‘Tis the season for large birds, plenty of gravy, and …. cocktails that double as science experiments? That’s right. Everyone knows technology is changing the way we eat, especially given just about everything in our kitchen has been grown, sprayed, or shipped with some kind of process that wasn’t around when we used to eat what we grew in our own backyard. Nonetheless, some food is a tad more reliant on technology than others. Case in point, a 3D printer that doubles as a competent pastry machine. And though we’ve all tried Spam and decaffeinated coffee once or twice, there’s a whole world full of items that simply could not exist without the aid of modern technology.

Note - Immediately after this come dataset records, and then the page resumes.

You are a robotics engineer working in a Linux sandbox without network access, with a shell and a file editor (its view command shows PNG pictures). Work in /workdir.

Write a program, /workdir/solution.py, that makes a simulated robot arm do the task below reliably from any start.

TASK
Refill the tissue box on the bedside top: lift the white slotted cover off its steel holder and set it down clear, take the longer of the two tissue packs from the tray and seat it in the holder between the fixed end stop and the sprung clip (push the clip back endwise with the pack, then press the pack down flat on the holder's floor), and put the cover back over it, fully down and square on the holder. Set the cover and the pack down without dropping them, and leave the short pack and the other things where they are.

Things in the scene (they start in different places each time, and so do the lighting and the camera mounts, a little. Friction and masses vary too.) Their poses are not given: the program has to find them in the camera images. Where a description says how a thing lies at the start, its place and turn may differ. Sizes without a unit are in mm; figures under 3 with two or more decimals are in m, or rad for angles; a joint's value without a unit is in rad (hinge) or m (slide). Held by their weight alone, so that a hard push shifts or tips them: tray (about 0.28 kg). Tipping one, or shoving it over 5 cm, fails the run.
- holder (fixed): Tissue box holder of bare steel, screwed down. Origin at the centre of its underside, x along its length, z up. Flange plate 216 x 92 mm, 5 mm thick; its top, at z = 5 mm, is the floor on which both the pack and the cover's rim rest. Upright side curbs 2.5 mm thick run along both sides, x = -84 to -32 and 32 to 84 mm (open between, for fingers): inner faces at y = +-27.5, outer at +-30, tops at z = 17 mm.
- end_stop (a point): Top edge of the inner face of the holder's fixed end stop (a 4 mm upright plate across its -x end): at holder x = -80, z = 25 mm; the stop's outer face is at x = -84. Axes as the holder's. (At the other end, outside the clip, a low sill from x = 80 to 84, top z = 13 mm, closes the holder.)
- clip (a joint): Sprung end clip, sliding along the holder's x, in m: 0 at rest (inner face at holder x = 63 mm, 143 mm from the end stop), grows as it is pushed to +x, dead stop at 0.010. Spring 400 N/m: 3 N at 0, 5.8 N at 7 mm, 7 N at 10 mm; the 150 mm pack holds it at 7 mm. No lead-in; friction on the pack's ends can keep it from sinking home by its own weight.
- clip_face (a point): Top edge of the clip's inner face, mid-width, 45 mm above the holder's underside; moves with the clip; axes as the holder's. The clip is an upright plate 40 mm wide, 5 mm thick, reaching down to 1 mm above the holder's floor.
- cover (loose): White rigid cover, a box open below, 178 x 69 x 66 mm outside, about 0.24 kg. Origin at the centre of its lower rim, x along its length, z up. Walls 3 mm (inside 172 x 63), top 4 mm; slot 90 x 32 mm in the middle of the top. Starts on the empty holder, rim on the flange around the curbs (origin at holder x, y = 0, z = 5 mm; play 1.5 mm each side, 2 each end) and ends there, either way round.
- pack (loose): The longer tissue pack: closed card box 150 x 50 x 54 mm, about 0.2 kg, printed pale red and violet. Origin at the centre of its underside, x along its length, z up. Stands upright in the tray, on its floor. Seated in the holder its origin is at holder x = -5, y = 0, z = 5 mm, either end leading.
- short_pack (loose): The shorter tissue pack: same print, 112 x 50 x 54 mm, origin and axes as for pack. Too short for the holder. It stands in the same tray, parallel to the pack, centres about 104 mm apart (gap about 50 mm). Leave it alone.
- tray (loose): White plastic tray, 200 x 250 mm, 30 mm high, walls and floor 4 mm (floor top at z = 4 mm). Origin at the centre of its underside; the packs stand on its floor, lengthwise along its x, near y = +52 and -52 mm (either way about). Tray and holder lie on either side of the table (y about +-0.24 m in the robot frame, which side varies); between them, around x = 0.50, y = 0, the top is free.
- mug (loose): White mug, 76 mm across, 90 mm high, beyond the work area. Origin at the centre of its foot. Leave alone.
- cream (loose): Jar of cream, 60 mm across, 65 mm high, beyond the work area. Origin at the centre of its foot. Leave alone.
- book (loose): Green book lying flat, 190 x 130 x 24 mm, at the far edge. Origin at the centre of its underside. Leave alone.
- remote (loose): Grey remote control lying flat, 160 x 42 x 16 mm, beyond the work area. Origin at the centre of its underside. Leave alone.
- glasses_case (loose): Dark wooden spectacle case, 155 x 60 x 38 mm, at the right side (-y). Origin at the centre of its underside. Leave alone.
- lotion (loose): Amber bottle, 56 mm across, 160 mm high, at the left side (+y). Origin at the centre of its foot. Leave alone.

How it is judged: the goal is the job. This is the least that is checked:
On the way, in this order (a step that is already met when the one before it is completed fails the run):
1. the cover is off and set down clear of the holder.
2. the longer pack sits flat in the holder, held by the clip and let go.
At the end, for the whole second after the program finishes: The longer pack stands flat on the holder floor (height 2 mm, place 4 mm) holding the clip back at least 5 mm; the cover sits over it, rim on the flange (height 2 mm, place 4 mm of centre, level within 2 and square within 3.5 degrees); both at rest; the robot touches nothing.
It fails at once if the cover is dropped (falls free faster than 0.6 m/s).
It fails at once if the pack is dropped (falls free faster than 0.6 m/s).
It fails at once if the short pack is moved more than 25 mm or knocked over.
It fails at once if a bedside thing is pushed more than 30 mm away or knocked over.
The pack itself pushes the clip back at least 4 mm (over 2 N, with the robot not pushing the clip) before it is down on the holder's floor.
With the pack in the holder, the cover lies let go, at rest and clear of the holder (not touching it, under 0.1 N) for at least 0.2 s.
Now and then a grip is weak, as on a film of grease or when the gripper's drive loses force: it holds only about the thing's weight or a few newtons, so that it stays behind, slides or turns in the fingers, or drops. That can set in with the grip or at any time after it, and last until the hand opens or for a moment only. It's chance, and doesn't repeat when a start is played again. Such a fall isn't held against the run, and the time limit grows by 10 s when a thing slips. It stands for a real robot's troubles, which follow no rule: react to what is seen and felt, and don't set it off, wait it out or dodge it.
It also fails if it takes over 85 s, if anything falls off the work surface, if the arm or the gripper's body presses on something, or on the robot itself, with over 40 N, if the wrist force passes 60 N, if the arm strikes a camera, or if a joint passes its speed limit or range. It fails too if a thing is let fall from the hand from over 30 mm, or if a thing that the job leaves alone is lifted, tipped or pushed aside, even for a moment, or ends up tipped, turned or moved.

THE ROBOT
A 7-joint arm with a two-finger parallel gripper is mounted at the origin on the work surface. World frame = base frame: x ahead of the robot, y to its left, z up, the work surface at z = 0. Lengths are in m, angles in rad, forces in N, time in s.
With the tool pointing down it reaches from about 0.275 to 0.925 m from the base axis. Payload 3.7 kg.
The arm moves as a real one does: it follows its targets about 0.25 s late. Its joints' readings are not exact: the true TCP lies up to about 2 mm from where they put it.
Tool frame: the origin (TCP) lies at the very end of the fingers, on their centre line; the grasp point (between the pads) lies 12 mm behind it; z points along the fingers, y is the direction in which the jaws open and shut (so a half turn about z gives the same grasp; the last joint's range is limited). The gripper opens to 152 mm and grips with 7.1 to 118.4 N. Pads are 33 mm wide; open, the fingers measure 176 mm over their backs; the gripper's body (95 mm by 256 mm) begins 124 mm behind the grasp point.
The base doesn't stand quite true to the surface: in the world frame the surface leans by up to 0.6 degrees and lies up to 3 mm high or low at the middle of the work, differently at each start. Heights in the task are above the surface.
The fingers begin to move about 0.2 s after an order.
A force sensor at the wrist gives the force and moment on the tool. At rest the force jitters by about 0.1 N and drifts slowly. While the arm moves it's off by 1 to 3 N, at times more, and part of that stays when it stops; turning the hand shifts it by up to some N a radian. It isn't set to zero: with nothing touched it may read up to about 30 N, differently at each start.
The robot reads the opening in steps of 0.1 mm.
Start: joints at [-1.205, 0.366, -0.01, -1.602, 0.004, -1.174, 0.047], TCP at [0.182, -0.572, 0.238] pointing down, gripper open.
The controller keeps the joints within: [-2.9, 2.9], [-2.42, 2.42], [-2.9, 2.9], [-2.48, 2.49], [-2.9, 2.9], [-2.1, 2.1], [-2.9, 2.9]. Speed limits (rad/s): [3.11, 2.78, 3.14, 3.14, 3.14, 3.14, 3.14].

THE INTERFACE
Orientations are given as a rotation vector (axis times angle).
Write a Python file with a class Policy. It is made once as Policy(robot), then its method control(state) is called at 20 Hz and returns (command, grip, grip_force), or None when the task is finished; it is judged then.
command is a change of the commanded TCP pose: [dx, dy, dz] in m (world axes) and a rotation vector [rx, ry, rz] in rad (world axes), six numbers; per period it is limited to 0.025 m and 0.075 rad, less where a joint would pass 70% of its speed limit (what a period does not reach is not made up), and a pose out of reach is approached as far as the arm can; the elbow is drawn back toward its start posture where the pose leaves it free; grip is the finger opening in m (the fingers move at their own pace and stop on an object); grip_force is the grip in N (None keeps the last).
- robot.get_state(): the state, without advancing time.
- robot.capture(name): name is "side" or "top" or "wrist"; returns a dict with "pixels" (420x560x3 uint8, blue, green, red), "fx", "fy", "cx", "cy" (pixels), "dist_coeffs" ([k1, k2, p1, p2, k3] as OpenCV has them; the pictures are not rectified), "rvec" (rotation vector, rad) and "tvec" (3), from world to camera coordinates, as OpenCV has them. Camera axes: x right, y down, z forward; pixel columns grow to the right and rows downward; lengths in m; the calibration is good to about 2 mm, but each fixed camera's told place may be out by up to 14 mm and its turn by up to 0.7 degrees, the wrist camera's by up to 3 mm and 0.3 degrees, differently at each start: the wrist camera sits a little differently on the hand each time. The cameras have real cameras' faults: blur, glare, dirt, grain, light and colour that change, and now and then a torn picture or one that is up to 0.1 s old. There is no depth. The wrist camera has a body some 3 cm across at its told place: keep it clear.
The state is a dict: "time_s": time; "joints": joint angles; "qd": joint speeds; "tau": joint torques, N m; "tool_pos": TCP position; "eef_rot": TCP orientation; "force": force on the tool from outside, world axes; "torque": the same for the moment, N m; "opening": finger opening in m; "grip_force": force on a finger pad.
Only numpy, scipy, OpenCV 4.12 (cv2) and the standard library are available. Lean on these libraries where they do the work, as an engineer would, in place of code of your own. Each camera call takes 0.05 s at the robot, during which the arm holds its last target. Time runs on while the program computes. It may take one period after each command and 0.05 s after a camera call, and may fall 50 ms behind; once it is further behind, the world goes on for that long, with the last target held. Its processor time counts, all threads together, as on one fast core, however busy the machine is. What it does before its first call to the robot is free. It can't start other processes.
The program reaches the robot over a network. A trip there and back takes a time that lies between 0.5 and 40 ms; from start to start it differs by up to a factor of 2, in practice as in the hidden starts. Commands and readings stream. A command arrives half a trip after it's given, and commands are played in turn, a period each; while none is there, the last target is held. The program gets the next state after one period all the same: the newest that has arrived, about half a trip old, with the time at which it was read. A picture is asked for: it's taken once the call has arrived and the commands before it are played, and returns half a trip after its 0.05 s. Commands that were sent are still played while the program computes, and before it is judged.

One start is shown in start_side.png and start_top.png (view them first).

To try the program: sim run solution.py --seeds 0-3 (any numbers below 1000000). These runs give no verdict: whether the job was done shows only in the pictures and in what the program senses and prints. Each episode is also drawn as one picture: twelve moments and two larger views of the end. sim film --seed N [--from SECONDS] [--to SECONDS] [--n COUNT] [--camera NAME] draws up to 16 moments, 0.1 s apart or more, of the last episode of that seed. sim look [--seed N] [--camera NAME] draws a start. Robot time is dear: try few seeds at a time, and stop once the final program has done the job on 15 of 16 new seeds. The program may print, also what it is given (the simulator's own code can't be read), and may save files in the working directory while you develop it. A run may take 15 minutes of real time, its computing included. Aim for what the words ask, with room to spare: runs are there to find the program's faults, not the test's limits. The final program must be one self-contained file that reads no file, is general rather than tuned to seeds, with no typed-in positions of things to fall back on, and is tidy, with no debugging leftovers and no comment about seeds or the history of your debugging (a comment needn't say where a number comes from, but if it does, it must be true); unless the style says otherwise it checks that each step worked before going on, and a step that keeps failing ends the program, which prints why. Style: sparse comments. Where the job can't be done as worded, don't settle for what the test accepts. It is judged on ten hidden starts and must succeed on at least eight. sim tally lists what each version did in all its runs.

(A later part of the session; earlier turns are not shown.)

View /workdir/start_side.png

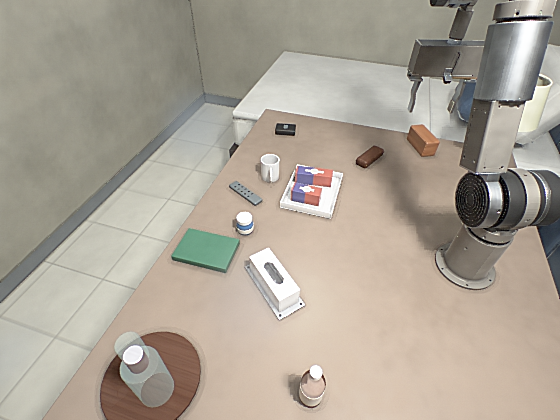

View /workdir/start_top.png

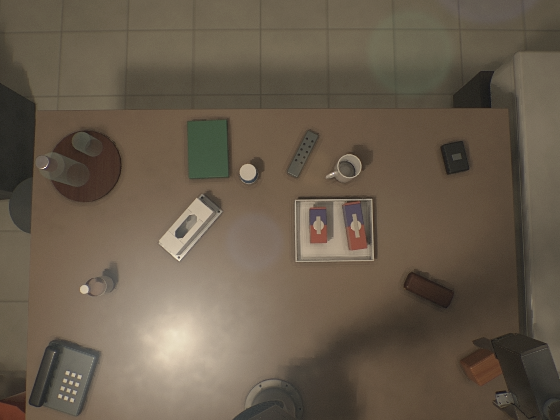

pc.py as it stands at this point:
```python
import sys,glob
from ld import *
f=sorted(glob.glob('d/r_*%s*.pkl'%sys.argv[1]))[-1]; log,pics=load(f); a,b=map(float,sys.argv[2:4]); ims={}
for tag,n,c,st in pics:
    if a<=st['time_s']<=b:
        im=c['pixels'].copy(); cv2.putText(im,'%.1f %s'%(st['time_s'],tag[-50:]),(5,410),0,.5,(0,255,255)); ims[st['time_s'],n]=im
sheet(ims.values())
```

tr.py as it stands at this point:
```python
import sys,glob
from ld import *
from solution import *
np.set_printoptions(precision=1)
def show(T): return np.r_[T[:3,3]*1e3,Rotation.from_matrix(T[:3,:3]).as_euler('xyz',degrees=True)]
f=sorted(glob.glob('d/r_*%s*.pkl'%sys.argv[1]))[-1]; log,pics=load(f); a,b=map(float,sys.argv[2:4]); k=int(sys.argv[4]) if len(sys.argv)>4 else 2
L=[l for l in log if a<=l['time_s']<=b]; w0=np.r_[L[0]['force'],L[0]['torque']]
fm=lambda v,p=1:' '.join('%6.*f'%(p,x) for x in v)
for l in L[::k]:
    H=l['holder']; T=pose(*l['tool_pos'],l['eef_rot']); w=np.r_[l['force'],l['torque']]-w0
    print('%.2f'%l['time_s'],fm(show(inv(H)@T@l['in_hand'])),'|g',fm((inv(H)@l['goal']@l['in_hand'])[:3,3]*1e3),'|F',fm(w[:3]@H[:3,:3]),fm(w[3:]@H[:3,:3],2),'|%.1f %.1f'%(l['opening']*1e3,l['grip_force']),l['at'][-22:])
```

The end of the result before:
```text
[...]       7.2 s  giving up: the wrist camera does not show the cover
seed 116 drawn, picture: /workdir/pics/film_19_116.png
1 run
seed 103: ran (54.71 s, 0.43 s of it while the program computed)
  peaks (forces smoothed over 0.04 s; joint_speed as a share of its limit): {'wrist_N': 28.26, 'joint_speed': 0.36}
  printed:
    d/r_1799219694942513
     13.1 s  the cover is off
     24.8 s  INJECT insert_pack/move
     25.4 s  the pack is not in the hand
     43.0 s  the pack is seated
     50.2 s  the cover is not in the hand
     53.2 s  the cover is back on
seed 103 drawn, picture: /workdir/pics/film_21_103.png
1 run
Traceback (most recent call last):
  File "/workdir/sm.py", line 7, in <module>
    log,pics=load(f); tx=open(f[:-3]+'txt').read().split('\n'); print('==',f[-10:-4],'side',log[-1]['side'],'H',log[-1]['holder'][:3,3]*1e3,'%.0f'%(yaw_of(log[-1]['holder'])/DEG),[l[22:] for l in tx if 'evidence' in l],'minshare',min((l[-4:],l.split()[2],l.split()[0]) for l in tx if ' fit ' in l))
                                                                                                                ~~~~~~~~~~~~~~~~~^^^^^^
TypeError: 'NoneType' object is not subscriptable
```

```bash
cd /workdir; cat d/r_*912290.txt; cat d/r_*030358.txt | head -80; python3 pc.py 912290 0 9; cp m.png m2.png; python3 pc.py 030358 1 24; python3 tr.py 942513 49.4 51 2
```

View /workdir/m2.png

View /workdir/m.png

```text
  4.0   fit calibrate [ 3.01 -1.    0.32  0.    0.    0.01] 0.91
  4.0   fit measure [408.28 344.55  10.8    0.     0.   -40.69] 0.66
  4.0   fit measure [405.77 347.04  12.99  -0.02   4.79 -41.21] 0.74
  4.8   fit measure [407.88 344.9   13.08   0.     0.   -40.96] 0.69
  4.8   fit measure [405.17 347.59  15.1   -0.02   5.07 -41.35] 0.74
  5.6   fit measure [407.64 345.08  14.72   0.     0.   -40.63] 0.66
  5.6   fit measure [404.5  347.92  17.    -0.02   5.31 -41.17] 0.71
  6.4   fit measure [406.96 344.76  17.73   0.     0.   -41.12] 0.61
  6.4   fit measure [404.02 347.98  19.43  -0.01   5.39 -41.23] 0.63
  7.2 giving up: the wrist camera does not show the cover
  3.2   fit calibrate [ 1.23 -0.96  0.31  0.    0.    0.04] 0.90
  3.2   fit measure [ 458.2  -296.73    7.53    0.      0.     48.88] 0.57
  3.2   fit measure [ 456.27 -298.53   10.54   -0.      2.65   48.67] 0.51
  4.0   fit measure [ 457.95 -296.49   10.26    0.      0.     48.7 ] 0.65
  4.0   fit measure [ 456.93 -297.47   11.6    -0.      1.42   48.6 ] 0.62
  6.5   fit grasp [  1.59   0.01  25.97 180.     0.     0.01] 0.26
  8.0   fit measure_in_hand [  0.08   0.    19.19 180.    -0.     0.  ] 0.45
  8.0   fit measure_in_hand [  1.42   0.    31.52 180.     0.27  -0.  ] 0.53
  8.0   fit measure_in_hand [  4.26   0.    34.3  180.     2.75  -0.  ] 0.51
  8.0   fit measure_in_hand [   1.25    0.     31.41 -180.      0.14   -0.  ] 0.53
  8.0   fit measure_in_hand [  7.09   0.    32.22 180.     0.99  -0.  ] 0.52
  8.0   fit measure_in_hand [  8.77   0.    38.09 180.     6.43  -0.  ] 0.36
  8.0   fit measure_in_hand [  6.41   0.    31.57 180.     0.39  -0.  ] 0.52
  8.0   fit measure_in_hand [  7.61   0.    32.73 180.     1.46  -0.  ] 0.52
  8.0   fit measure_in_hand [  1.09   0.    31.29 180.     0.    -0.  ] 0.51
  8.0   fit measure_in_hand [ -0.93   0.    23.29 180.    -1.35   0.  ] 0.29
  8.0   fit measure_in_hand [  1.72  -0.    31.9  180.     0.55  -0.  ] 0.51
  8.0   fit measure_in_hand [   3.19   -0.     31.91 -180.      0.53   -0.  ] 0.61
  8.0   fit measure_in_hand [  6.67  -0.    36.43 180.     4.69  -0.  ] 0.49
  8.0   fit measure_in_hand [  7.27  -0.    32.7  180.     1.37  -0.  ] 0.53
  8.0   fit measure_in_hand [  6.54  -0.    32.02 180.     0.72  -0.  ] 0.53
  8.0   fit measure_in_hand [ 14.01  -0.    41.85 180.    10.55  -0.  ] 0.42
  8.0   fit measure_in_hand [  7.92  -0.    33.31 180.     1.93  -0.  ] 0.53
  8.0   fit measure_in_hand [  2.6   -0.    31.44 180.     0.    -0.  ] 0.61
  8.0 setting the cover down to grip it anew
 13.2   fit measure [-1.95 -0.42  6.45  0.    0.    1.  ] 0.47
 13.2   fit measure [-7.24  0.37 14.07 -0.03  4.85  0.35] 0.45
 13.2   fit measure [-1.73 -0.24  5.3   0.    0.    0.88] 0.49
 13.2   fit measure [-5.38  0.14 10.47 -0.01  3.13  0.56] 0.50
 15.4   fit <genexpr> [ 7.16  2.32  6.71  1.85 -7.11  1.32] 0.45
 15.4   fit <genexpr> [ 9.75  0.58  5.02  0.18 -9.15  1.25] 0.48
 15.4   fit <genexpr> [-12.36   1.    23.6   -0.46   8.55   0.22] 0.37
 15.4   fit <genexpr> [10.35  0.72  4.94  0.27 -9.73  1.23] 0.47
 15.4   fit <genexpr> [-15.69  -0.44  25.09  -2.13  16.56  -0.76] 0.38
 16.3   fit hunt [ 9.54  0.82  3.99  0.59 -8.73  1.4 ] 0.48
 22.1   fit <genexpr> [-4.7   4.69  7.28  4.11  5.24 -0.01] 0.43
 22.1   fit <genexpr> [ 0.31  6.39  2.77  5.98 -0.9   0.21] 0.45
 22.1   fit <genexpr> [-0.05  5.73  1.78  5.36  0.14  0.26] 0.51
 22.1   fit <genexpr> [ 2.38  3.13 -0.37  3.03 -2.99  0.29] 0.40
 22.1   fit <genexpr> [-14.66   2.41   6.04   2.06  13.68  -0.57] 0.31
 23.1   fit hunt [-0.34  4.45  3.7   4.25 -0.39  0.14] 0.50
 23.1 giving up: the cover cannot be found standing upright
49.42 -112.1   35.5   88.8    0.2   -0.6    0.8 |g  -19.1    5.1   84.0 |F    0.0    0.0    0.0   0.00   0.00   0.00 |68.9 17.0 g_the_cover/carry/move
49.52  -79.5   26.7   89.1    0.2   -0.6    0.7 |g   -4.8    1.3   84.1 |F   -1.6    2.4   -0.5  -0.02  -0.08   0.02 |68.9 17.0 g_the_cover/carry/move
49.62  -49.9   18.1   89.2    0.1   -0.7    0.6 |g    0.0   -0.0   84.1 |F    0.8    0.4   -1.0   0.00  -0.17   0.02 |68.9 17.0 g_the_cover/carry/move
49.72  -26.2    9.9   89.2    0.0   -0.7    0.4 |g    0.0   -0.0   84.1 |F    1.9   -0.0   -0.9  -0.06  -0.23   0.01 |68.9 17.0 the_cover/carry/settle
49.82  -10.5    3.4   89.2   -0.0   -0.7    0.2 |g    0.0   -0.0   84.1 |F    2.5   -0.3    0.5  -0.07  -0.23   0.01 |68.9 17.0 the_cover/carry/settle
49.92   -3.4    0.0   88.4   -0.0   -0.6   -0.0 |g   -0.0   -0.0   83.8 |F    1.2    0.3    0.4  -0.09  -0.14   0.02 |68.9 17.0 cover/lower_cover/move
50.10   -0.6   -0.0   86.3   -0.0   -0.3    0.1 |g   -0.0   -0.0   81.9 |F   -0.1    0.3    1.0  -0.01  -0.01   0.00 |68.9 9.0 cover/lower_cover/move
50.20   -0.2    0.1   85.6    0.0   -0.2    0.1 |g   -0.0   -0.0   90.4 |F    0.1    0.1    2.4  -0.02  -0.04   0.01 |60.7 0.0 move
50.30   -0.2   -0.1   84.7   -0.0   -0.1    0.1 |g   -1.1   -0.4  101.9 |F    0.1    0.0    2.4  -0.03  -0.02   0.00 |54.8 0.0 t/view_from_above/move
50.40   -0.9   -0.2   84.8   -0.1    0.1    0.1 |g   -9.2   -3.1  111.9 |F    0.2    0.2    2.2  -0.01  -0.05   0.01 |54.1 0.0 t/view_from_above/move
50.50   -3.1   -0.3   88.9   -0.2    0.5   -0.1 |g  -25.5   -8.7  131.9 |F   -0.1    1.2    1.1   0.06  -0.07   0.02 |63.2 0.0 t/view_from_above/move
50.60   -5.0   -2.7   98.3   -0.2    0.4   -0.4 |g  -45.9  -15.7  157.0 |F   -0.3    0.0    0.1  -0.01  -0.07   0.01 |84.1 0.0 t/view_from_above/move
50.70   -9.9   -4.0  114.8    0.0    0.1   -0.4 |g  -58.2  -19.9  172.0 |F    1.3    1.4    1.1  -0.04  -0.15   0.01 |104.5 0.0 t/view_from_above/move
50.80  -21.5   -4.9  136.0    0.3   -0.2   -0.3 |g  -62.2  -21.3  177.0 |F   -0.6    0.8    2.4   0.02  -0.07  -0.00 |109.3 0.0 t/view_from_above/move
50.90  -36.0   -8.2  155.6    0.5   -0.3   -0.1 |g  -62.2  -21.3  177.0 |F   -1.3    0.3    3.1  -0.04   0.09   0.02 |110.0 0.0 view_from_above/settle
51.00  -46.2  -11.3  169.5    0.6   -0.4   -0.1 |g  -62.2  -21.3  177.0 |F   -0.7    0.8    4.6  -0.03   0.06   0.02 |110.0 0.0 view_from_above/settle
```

Below are nine of the craziest food items that simply could not exist without a little help from the 21st century. Who knows? Maybe cricket flour is the holiday ham of the future.
All your daily nutrients and calories in one drink
The tech: Cutting-edge engineering
The aptly-titled Soylent has everything you need to survive —seriously. Although the liquid combine the words “soy” with “lentils,” it doesn’t offer any lentils and only a trace amount of soy. It’s a convenience food that claims to save time and money, providing you with all the essential nutrients you need for a balanced diet on a budget. Simply add water to the bagged powder, and presto, you’ve made your three meals.

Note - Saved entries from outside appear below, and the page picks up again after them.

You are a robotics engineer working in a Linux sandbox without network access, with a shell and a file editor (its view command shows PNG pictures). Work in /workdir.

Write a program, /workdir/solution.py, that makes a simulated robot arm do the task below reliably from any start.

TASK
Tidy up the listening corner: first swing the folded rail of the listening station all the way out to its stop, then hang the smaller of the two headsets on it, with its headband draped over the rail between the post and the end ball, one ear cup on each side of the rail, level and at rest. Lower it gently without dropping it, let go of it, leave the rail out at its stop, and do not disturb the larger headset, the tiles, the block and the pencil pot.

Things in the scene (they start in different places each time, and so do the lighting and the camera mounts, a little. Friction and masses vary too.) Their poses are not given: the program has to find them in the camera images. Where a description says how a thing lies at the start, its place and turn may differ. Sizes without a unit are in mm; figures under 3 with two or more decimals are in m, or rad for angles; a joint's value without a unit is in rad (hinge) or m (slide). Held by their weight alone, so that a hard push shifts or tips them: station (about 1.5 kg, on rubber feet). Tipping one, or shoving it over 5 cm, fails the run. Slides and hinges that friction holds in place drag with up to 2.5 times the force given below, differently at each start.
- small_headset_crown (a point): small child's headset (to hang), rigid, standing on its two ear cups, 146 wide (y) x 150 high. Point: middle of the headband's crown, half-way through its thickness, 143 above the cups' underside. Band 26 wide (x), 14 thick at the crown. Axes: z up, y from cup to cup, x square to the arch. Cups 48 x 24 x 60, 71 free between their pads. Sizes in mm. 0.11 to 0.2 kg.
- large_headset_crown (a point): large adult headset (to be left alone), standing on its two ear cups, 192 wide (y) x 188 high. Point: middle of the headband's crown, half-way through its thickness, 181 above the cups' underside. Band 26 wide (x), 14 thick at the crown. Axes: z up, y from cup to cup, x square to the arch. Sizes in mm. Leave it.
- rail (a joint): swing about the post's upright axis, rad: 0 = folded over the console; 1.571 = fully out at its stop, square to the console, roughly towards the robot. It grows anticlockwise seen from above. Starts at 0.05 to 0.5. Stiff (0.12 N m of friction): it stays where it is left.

Cocktails that also double as science experiments
The tech: Liquid nitrogen
Simply saying liquid nitrogen is as cold as ice is an understatement. The chemical compound is 321 degrees Fahrenheit below zero when you take it out of its packaging, providing a doctors with means to burn off warts and instant frostbite when in contact with your skin. Nonetheless, the substance can make a pretty spectacular cocktail for the brave, mostly because it produces a cocktail that steams and whooshes like a cauldron.
The tech: Vaporizer
I’ve often heard it said that it’s not a party until someone is vaping booze. Well, maybe not, but alcohol vaporizers allow you inhale your libations in a similar way to that inhaler you used during middle school track. Vaping introduces the alcohol directly into the blood stream via your lungs, which is apparently very efficient in getting you instantly buzzed. Go figure.
The tech: 3D printer
Without delving too deep, 3D printers use hyperspectral imaging to print a bevy of things that you wouldn’t imagine, such as materials for space stations and human organs. Chefjet’s latest line of 3D printers, for instance, will allow you to create stunning sugary treats with amazing geometric shapes.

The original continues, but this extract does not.